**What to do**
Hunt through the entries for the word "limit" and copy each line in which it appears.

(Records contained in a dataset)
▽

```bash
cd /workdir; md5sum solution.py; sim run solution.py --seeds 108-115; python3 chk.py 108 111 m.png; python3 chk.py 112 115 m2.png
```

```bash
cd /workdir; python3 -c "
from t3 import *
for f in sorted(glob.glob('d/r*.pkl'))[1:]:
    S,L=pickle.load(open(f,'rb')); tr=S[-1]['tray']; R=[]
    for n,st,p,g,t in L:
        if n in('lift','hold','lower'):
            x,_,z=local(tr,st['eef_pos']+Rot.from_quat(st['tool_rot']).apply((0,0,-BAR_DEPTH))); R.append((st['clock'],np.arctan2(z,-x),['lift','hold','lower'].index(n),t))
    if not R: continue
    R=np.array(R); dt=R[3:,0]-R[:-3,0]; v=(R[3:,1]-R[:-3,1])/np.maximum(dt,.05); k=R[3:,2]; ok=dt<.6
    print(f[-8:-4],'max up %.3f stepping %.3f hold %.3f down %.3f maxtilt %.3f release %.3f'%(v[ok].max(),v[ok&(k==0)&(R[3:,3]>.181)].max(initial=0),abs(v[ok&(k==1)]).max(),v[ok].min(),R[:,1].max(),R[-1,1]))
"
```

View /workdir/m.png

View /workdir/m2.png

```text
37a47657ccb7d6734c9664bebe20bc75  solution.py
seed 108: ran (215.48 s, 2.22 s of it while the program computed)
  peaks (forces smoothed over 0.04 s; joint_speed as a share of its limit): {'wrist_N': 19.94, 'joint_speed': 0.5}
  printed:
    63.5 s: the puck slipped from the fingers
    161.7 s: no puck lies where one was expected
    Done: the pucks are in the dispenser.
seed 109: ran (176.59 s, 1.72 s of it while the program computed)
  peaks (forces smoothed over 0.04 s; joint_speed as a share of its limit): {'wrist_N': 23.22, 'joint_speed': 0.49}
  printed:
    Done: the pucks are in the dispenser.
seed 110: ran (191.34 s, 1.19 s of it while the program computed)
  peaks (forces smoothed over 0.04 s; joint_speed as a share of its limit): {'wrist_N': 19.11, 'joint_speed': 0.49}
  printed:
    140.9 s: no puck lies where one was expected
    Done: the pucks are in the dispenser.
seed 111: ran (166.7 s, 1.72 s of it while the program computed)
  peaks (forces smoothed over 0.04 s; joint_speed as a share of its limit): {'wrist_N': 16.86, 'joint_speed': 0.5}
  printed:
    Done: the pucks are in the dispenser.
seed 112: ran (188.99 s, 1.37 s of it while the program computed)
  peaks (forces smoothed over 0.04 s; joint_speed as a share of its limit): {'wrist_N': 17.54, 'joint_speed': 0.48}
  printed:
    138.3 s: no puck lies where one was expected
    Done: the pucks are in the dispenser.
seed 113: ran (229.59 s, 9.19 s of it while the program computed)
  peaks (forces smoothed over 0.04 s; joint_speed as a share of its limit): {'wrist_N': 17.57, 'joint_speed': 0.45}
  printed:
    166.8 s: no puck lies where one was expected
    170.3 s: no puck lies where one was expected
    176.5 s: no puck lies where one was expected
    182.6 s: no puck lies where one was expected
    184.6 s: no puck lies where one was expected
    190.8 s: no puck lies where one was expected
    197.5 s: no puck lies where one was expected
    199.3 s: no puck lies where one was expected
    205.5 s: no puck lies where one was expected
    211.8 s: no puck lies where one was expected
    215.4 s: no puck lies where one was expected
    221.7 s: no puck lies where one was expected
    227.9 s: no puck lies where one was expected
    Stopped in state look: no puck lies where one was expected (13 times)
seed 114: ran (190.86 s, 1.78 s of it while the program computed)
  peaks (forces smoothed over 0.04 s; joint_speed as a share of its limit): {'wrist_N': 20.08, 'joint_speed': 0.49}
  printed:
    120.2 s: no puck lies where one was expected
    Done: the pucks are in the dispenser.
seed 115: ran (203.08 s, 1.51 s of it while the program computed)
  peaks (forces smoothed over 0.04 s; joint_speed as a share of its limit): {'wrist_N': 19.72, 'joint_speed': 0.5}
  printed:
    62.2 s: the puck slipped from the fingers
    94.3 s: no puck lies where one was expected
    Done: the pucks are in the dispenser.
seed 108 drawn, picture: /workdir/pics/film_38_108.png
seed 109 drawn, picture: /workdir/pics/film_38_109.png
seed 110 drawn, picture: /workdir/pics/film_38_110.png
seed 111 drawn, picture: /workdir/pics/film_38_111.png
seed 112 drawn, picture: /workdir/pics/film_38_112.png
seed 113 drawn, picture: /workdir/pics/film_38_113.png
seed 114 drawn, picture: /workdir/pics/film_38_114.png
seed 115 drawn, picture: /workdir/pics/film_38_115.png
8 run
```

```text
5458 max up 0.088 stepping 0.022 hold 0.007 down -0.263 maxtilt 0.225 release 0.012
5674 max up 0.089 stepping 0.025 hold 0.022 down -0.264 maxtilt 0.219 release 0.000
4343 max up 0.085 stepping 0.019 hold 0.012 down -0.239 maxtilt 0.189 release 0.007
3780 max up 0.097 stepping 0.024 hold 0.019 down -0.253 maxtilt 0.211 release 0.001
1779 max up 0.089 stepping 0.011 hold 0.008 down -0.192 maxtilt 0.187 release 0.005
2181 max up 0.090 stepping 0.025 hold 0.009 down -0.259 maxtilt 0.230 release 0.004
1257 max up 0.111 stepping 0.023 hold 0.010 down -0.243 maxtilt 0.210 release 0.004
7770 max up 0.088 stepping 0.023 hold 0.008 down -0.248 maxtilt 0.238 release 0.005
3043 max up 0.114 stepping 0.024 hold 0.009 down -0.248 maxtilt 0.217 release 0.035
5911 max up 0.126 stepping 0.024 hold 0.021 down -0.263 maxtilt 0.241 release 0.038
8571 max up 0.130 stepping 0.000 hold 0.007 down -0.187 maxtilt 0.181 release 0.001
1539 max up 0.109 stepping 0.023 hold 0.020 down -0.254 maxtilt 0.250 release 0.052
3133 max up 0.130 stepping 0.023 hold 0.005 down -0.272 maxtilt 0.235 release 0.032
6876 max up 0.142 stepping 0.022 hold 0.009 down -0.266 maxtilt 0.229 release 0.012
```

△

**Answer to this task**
  peaks (forces smoothed over 0.04 s; joint_speed as a share of its limit): {'wrist_N': 19.94, 'joint_speed': 0.5}
  peaks (forces smoothed over 0.04 s; joint_speed as a share of its limit): {'wrist_N': 23.22, 'joint_speed': 0.49}
  peaks (forces smoothed over 0.04 s; joint_speed as a share of its limit): {'wrist_N': 19.11, 'joint_speed': 0.49}
  peaks (forces smoothed over 0.04 s; joint_speed as a share of its limit): {'wrist_N': 16.86, 'joint_speed': 0.5}
  peaks (forces smoothed over 0.04 s; joint_speed as a share of its limit): {'wrist_N': 17.54, 'joint_speed': 0.48}
  peaks (forces smoothed over 0.04 s; joint_speed as a share of its limit): {'wrist_N': 17.57, 'joint_speed': 0.45}
  peaks (forces smoothed over 0.04 s; joint_speed as a share of its limit): {'wrist_N': 20.08, 'joint_speed': 0.49}
  peaks (forces smoothed over 0.04 s; joint_speed as a share of its limit): {'wrist_N': 19.72, 'joint_speed': 0.5}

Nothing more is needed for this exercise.